Simulations of HIV capsid protein dimerization reveal the effect of chemistry and topography on the mechanism of hydrophobic protein association

TL;DR

This study uses detailed simulations to show how the hydrophobic interactions and surface topography of HIV capsid proteins influence their association, revealing a dewetting transition that can be modulated by mutations.

Contribution

It demonstrates how molecular-level surface features and mutations affect water expulsion and protein association mechanisms, advancing understanding of hydrophobic protein assembly.

Findings

Wild type CA-C proteins stay wet until contact.

Mutations can induce dewetting before contact.

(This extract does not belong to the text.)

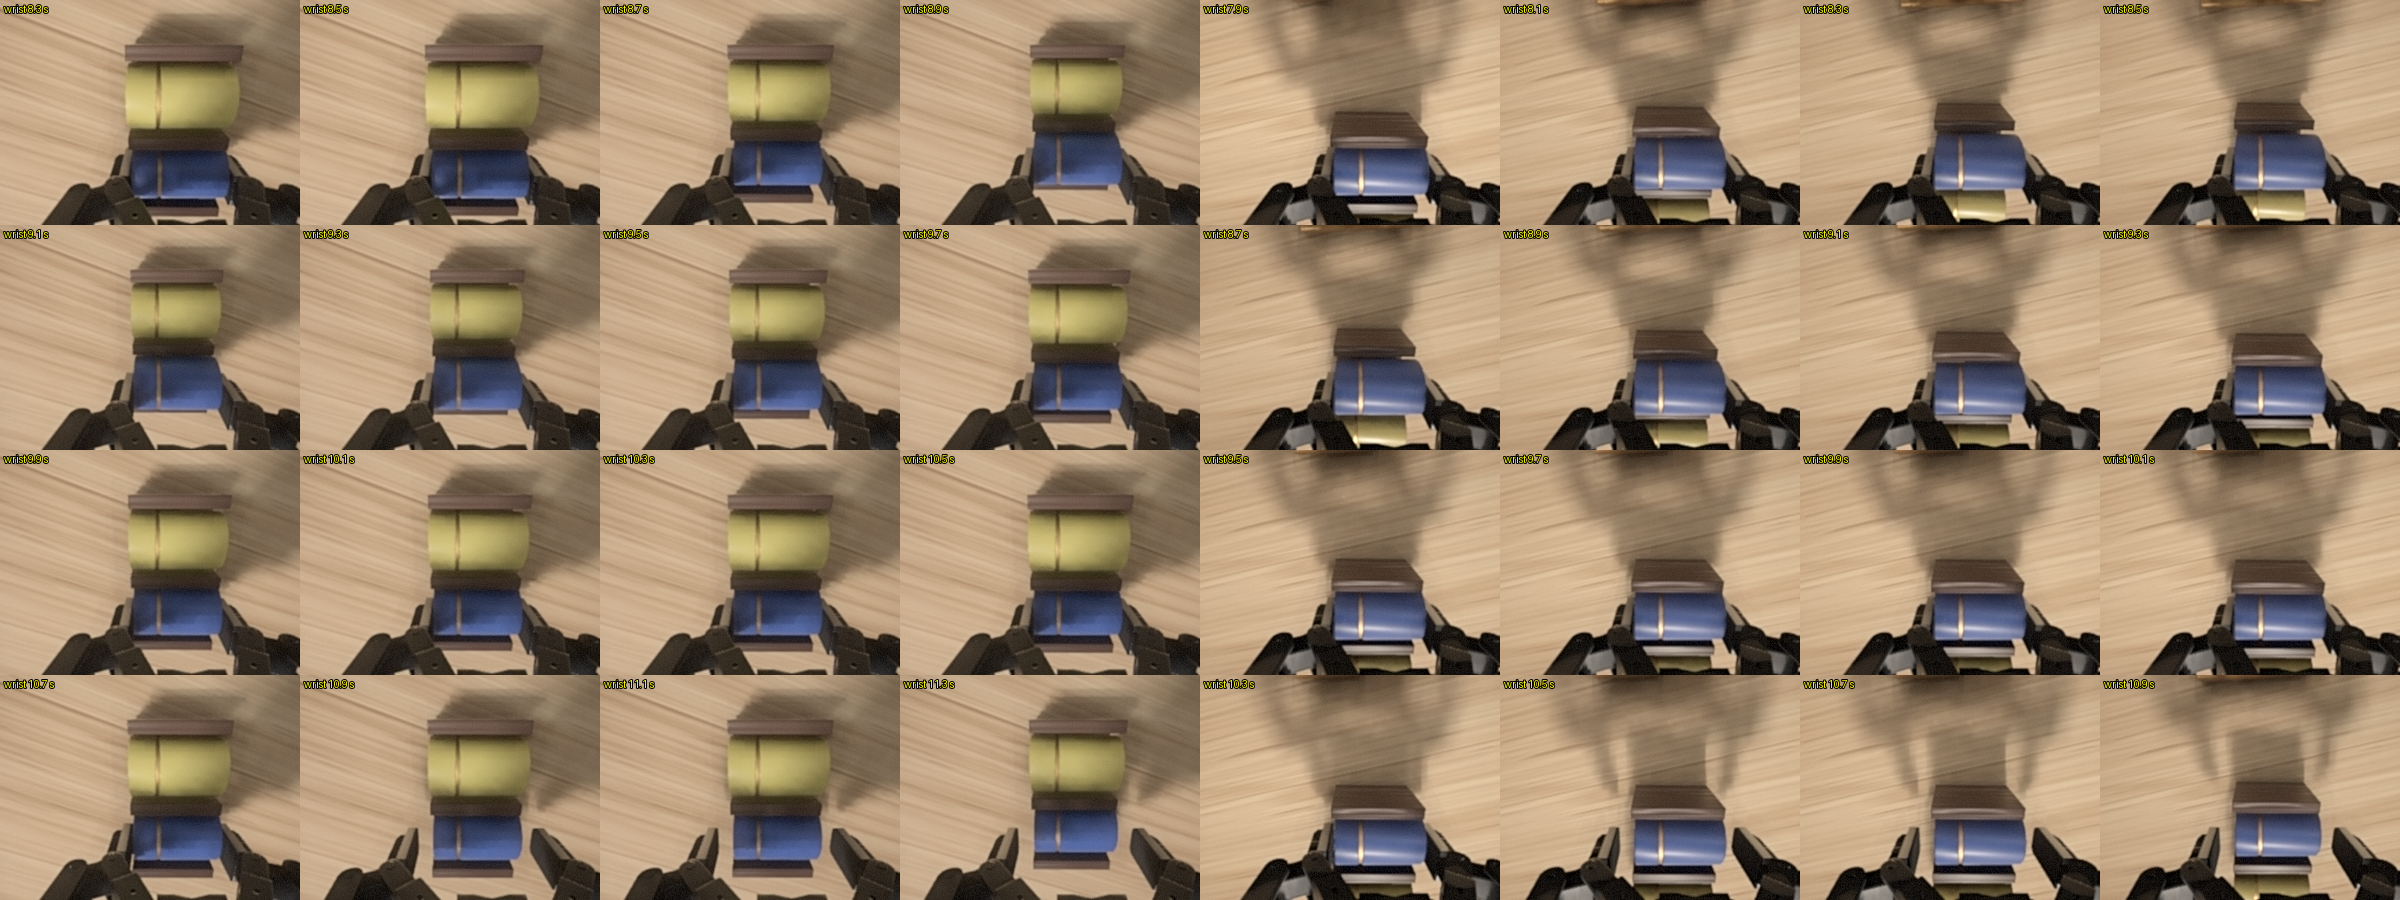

Surface topography influences dewetting and association.

Abstract

Recent work has shown that the hydrophobic protein surfaces in aqueous solution sit near a drying transition. The tendency for these surfaces to expel water from their vicinity leads to self assembly of macromolecular complexes. In this article we show with a realistic model for a biologically pertinent system how this phenomenon appears at the molecular level. We focus on the association of the C-terminal domain (CA-C) of the human immunodeficiency virus (HIV) capsid protein. By combining all-atom simulations with specialized sampling techniques we measure the water density distribution during the approach of two CA-C proteins as a function of separation and amino acid sequence in the interfacial region. The simulations demonstrate that CA-C protein-protein interactions sit at the edge of a dewetting transition and that this mesoscopic manifestation of the underlying liquid-vapor phase transition can be readily manipulated by biology or protein engineering to significantly affect association behavior. While the wild type protein remains wet until contact, we identify a set of in silico mutations, in which three hydrophilic amino acids are replaced with nonpolar residues, that leads to dewetting prior to association. The existence of dewetting depends on the size and relative locations of substituted residues separated by nm length scales, indicating long range cooperativity and a sensitivity to surface topography. These observations identify important details which are missing from descriptions of protein association based on buried hydrophobic surface area.